With a full-time 19-year-old farm manager responsible for the daily egg collecting, moving hen houses and supplying feed and water, grading and packaging of eggs, the business for Boyd is as much about lifestyle as it is about income, though he has the potential to go bigger in the next few years with the leasing of a neighbouring block.
“We found early on that overstocking devastates the grass and the pastures and you end up with mud, dust and sick birds,” he said.
“You’ve got to keep the density down and we move the houses twice a week so we’re always on clean grass and pasture.”
The paddocks are “native rubbish — a mix of local grasses, onionweed, phalaris and capeweed and bent grass”. Boyd said the chooks “get out there and tear it to pieces”.
They’re rarely in the houses during the day except to lay eggs in the morning, but take themselves in at night.

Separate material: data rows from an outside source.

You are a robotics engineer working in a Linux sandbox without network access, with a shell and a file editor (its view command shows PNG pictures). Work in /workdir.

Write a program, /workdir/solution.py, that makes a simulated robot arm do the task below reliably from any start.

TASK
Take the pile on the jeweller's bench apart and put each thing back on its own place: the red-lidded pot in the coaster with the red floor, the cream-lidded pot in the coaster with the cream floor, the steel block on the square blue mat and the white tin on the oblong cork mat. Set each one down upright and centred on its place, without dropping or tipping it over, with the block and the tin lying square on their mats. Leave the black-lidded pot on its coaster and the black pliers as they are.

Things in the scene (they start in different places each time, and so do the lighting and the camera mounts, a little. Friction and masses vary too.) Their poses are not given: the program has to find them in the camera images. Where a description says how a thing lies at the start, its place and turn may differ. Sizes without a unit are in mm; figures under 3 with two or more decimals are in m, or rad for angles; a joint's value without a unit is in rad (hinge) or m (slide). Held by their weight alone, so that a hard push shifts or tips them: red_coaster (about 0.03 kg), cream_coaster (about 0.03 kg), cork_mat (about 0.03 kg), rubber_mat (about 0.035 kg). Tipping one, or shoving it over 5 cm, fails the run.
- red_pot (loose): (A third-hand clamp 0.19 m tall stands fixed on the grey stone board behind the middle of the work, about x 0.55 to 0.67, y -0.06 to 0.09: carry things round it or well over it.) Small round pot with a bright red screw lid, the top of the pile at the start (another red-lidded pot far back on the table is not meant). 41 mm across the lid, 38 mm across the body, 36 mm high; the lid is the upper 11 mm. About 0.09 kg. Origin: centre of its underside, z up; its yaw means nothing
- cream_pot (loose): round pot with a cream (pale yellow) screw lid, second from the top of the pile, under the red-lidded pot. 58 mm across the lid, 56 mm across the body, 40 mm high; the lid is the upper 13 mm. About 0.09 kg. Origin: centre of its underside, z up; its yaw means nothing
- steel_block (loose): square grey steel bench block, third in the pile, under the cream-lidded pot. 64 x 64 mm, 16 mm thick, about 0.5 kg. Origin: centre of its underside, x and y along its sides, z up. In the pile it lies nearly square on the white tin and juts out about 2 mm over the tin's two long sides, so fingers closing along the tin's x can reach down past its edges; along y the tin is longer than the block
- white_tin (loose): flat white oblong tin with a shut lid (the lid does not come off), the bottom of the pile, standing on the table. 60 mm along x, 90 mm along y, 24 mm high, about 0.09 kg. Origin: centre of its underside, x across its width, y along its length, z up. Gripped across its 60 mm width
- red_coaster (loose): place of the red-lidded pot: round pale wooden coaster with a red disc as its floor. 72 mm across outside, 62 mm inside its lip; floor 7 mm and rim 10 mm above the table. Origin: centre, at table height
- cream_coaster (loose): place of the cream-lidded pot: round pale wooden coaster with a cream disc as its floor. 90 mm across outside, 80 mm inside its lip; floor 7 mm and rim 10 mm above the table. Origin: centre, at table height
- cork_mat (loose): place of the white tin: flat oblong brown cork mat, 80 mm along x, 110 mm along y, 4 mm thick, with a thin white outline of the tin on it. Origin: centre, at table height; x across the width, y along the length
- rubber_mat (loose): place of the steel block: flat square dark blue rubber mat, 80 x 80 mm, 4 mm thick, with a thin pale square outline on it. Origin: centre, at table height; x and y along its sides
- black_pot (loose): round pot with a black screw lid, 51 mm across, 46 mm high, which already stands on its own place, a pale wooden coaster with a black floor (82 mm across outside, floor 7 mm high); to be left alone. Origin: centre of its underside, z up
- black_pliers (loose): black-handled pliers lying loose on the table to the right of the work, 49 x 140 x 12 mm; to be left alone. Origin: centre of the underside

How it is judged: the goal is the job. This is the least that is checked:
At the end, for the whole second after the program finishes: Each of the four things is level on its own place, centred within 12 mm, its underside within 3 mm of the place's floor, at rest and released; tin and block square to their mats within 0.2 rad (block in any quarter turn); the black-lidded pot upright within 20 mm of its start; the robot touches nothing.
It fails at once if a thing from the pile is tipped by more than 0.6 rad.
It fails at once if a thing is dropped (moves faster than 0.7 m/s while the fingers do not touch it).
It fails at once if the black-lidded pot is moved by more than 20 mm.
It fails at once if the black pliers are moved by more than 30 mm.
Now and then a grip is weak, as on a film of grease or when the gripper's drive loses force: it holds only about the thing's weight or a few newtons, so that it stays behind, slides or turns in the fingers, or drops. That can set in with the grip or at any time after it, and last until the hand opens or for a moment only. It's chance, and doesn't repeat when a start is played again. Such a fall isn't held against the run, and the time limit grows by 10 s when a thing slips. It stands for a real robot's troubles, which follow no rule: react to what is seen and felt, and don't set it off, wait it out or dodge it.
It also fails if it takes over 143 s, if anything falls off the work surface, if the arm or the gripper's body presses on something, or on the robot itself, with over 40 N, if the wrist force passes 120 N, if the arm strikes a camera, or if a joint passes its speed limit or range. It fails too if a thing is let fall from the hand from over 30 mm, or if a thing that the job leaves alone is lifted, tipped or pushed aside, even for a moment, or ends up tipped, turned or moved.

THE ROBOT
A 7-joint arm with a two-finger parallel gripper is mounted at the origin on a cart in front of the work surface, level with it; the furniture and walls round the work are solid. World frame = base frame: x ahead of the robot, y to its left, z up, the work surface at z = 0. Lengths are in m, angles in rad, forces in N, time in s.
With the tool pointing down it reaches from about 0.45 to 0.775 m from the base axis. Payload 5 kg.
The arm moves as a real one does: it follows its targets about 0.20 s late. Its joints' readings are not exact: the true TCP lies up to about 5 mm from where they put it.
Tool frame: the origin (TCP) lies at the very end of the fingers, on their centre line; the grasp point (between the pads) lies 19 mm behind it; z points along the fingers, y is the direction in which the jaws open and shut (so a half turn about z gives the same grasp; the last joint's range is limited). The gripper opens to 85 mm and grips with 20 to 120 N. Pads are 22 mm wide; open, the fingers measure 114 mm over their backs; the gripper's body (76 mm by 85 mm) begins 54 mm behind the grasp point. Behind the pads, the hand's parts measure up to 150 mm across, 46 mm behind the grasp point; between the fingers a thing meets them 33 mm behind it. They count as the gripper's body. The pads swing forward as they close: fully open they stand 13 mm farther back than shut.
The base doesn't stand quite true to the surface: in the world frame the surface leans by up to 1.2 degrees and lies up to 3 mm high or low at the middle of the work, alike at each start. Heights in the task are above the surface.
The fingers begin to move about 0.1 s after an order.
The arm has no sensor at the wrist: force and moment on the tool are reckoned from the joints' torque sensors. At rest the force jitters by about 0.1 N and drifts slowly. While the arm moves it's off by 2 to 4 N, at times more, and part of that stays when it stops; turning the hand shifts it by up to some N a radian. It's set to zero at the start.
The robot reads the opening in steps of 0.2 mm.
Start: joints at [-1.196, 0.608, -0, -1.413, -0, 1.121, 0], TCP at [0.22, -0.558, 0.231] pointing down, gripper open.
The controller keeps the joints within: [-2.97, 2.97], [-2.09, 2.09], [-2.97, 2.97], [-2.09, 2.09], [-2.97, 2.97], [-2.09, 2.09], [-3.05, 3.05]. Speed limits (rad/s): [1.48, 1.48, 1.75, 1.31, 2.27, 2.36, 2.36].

The chook paddock is surrounded by 4.5km of heavy gauge chook wire, 18km of electrified wire, plus six maremma dogs are on patrol and there’s a row of rocks along the bottom of the fence.
The next project is to add misting and sprinkler systems in the hen houses.
Initially the business sold mostly to hospitality, but restaurant closures during COVID-19 meant a shift to retail such as a butcher shops, greengrocers and independent supermarkets across western Victoria and Melbourne.
The delivery logistics are a walk in the park for Boyd, who uses a third-party provider for the long trips and delivers locally to Ballarat and into Melbourne.
But there’s no more sleeping in a truck on 40℃ nights or driving back and forward in hot, dusty places.
Boyd said the egg industry had a positive future, providing you do the right thing.
“You’ve got to have quality to match your price,” he said.
“You can’t put average product into the marketplace and expect top price. There are many small egg farms that have fallen over because their product was substandard.”
He said the keys to his success were having plenty of space, working the chooks in lots, keeping them safe and providing quality food and clean water, with chook pellets bought by the truckload.
His operation is all off-grid, with solar panels on the maintenance shed and the hen houses manufactured on site.
He uses his website to promote the ethical and sustainable nature of the business.
“We’ve got nothing to hide from any protesters. It doesn’t get any better than this; they’ve got nothing to go crook about,” Boyd said.